Solution and Explanation

The following steps detail the calculation of Prabhas's share of goodwill:

1. Determine the New Firm's Total Capital (Based on Prabhas's Contribution):
Prabhas contributes Rs 2,00,000 for a 1/5 ownership stake.
This implies the total capital of the new firm should be Rs 2,00,000 multiplied by 5, equaling Rs 10,00,000.

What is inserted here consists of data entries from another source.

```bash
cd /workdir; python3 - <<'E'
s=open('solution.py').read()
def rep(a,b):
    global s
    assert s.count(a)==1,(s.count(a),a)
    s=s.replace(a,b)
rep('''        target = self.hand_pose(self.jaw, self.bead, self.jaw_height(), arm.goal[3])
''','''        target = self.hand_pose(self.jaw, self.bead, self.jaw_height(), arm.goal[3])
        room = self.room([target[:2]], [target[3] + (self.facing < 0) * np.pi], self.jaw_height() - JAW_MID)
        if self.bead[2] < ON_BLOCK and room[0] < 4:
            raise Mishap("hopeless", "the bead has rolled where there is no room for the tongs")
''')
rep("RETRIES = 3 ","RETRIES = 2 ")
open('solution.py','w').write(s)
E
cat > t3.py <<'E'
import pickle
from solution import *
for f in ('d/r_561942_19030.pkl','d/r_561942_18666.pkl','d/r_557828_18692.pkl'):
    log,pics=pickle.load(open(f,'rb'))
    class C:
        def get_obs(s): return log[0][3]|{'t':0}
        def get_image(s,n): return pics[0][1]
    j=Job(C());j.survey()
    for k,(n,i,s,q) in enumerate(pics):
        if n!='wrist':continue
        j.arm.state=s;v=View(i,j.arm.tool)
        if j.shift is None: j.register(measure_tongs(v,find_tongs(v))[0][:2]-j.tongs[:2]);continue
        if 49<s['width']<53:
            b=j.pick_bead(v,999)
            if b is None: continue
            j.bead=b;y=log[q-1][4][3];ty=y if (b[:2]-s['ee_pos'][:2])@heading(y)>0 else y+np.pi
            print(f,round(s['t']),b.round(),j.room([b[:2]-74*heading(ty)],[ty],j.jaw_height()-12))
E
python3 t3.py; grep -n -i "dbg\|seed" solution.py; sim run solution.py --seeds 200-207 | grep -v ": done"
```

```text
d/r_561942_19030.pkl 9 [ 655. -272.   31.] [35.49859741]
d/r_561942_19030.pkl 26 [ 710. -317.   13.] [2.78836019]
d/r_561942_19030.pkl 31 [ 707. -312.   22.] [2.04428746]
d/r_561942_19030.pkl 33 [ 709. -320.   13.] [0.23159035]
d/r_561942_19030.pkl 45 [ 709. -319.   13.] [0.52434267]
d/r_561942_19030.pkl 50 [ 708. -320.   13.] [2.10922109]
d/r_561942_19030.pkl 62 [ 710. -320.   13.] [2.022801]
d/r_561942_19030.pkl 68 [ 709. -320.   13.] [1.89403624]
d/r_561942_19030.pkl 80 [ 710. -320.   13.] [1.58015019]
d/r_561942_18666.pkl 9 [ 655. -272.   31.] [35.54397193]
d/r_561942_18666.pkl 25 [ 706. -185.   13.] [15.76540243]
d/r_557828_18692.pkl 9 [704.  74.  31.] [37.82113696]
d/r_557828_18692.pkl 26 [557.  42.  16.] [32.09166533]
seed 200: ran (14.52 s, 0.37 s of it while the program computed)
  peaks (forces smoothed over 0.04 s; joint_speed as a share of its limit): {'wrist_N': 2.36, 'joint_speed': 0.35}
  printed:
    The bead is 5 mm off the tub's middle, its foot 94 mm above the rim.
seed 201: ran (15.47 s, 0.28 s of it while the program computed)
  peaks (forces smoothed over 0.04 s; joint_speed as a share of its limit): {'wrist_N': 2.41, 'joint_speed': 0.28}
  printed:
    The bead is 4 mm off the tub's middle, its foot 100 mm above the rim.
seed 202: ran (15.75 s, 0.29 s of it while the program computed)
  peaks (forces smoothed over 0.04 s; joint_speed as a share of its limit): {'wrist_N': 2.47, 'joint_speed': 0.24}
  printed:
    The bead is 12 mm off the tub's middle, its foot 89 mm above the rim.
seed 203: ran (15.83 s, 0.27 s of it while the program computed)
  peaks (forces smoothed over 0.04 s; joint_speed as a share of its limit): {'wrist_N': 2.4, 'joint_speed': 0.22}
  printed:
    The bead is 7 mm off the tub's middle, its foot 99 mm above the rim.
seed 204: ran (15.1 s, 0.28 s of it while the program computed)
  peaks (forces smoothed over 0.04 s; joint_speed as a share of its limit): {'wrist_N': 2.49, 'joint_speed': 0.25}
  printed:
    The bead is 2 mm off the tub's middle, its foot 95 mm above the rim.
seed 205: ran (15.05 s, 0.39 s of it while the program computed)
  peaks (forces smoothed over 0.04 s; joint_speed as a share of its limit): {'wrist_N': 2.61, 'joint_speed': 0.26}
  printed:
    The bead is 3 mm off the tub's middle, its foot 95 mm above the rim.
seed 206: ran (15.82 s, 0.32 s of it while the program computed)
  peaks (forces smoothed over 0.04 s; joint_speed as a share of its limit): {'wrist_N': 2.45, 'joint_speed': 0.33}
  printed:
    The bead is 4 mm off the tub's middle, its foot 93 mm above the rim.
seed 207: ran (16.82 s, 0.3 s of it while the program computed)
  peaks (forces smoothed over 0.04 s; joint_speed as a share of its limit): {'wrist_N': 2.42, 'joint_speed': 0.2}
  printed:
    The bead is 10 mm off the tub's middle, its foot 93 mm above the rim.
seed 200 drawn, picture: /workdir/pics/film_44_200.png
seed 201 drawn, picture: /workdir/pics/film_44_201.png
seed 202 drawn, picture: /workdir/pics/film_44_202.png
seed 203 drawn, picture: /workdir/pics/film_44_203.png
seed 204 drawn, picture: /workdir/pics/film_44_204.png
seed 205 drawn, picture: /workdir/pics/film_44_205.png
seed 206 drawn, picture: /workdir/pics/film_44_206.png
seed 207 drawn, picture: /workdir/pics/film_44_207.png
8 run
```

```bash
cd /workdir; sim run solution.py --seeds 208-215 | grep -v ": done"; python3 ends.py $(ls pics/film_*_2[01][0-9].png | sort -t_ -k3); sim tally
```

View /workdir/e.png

2. Calculate the Firm's Actual Total Capital:
Suhas's capital: Rs 4,00,000
Vilas's capital: Rs 3,00,000
Prabhas's capital: Rs 2,00,000
The sum of these capitals results in an actual total capital of Rs 4,00,000 + Rs 3,00,000 + Rs 2,00,000 = Rs 9,00,000.

3. Compute the Hidden Goodwill:
Hidden Goodwill is the difference between the New Firm's Total Capital (as calculated from the new partner's contribution) and the Actual Total Capital.
Hidden Goodwill = Rs 10,00,000 - Rs 9,00,000 = Rs 1,00,000.

4. Ascertain Prabhas's Share of Goodwill:
Prabhas's share of goodwill is calculated by multiplying the Total Hidden Goodwill by Prabhas's ownership share.
Prabhas's share of goodwill = Rs 1,00,000 * (1/5) = Rs 20,000.

Conclusion:
Consequently, Prabhas's share of goodwill amounts to Rs 20,000.